Alnus glutinosa 'Aurea' é uma variante do amieiro comum. Em clima rigoroso e em solo pobre, encharcado e asfixiante, o amieiro glutinoso, de madeira quase imputrescível e leve, domina a paisagem. Esta árvore caduca da família das bétulas é muito comum na flora nativa da Europa, até à Escandinávia. É uma das raras espécies capazes de crescer do norte de França até às margens do Mediterrâneo, sempre junto à água. Às vezes é também designado por vergne ou verne. O cultivar 'Aurea', de que resulta, distingue-se sobretudo pela coloração da sua folhagem. Trata-se de uma pequena árvore de porte piramidal denso, atingindo, a termo, 8 a 10 m de altura por cerca de 4 m de envergadura. O seu crescimento é bastante lento. A folhagem é um pouco pegajosa ao toque, sobretudo nas folhas juvenis. As gemas são de cor violeta e também pegajosas, particularmente no inverno. As folhas, de forma ovoide, atingem até 8 cm de comprimento e o ápice do limbo é arredondado. As folhas novas da primavera têm uma coloração amarelo alaranjada, depois tornam-se mais verdes no verão. A floração ocorre em março. Cada árvore apresenta simultaneamente amentilhos femininos, ovais e discretos, e amentilhos masculinos pendentes, com 6-7 cm de comprimento, de cor castanho-amarelada. A frutificação tem a forma de pequenos cones de 2 cm de comprimento chamados estróbilos, que aparecem a partir de setembro e permanecem bastante tempo nos ramos. Cada cone contém minúsculos frutos alados que serão dispersos pelo vento. Esta árvore mantém a folhagem tardio no outono. Enraiza-se profundamente, o que lhe permite resistir ao vento e às inundações.
Espécie pioneira, que aprecia a água seja qual for a sua proveniência, o amieiro glutinoso e as suas variedades serão utilizados isolados, em alinhamentos, em bosquetes, ou para fixar as margens de ribeiros, lagoas naturais, ou em solos encharcados com tendência ácida dos sub-bosques húmidos. Convém mantê-lo afastado das fundações e dos edifícios, pois o seu sistema radicular extremamente desenvolvido (até 4 m de profundidade) é capaz de obstruir condutas de água potável. Para acompanhar o amieiro glutinoso 'Aurea', escolha, por exemplo, uma Nyssa sylvatica e o Cipreste-calvo (Taxodium distichum), que requerem aproximadamente as mesmas condições de cultivo. Também se poderão instalar à sua base duas espécies de samambaias como Onoclea sensibilis, em solo neutro a ácido e húmido, ao sol ou à meia-sombra, e o Dryopteris palustris (Telypteris palustris). Uma pequena árvore luminosa, ideal em margens ou zonas pantanosas, em sombra clara ou ao sol.
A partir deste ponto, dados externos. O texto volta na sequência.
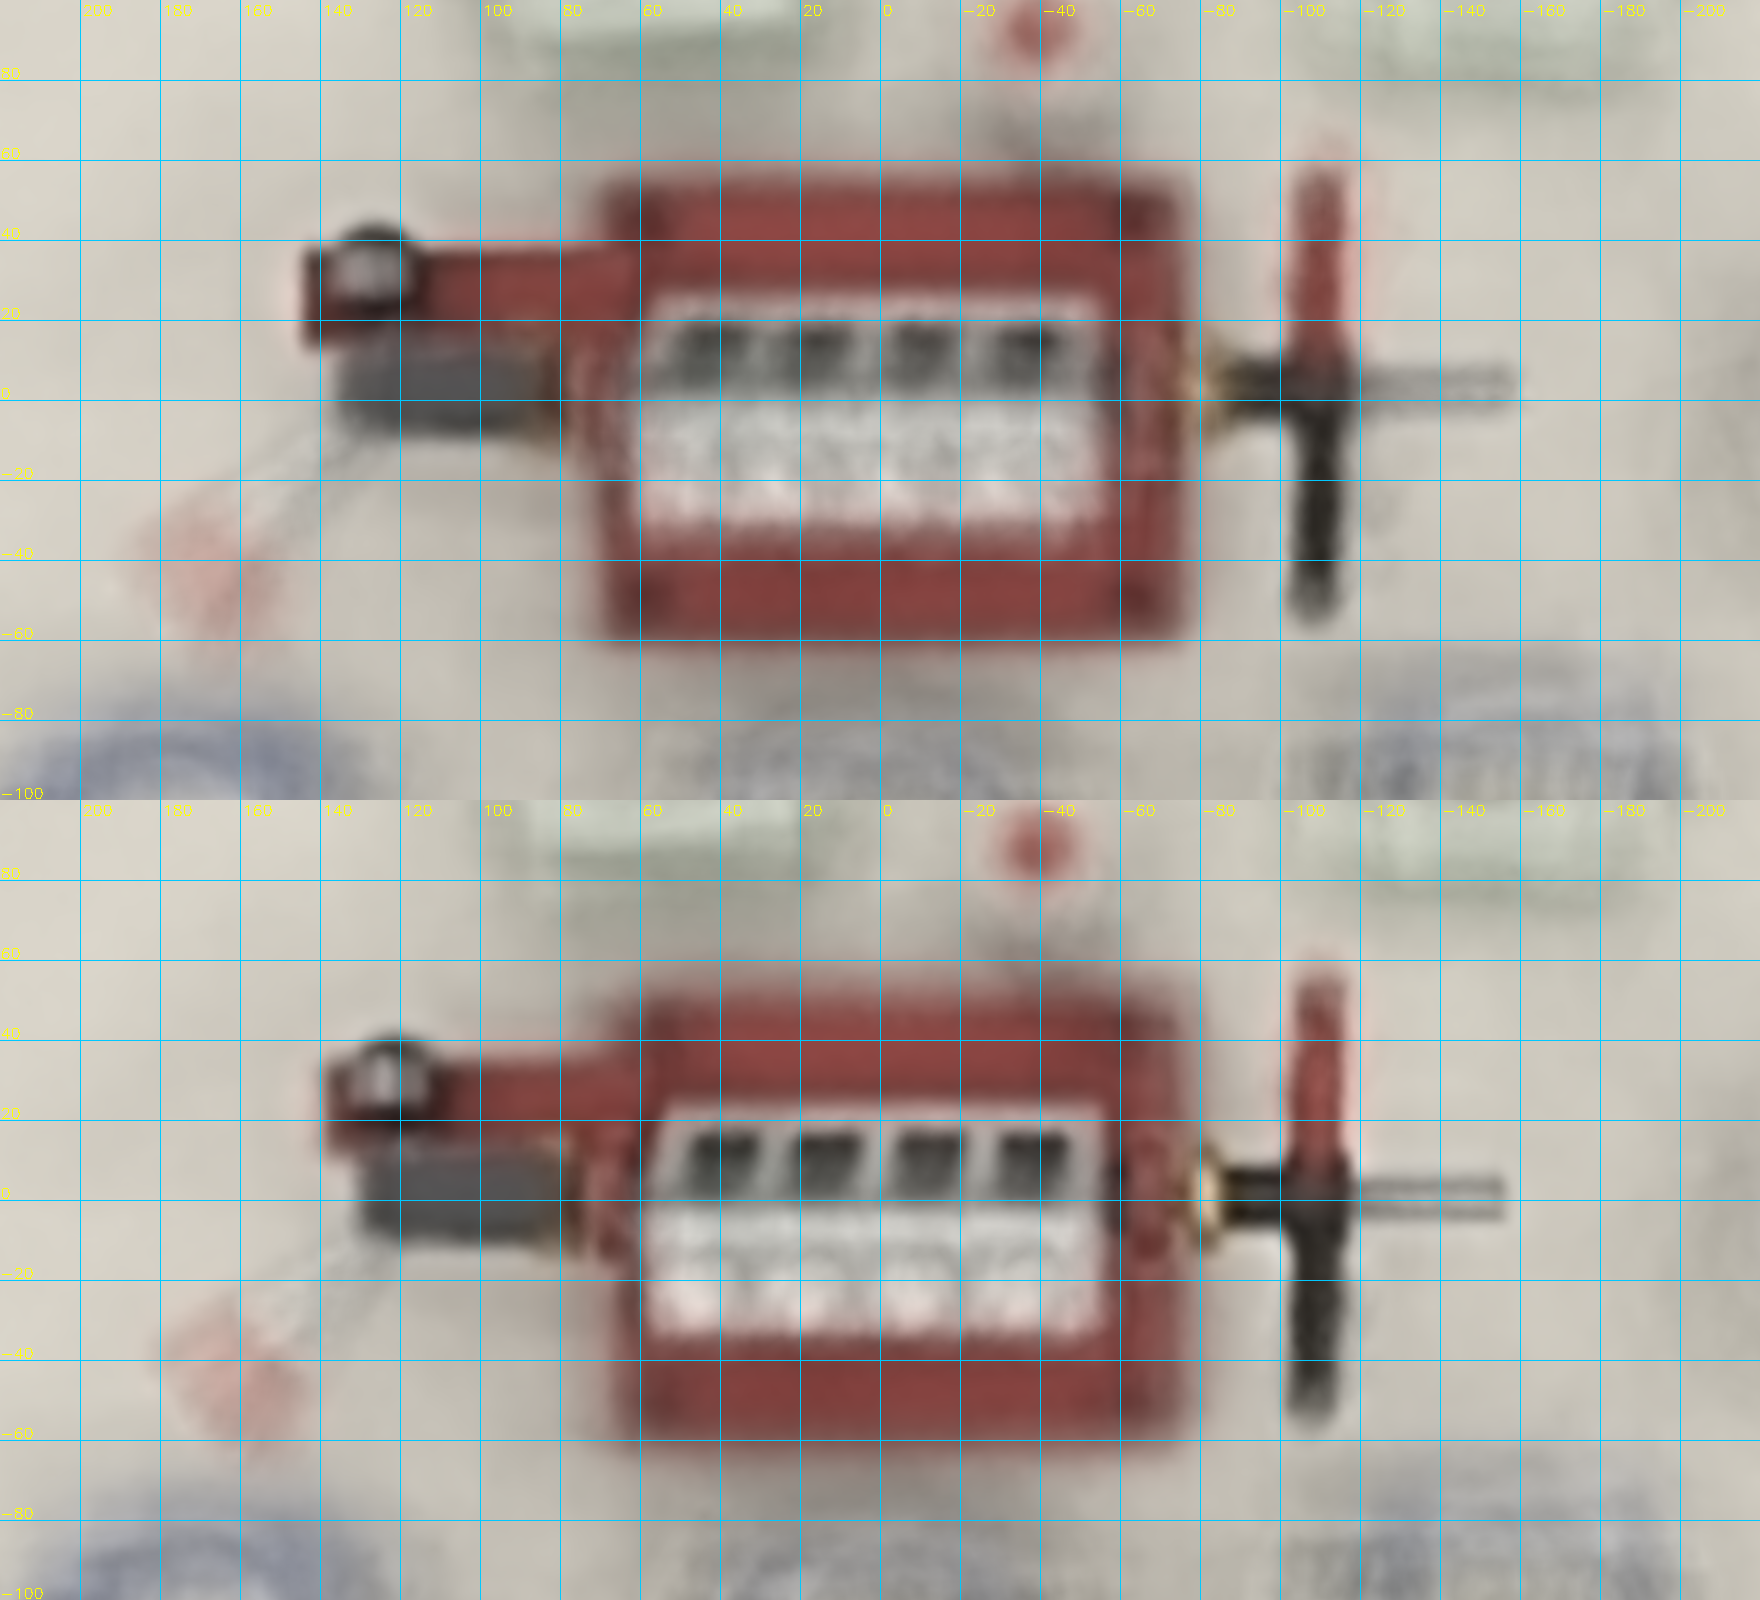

O amieiro glutinoso é também uma árvore utilitária, utilizada em floresta para preparar e melhorar o solo antes da plantação de álamos. Considerado um adubo verde pelos silvicultores, saneia e enriquece o solo onde é plantado, porque as suas raízes transformam o azoto atmosférico em proteínas vegetais. A sua madeira, quase imputrescível na água, era antigamente usada na construção de condutas de água subterrâneas e de regos. Uma grande parte da cidade de Veneza terá sido construída sobre estacas de madeira de amieiro.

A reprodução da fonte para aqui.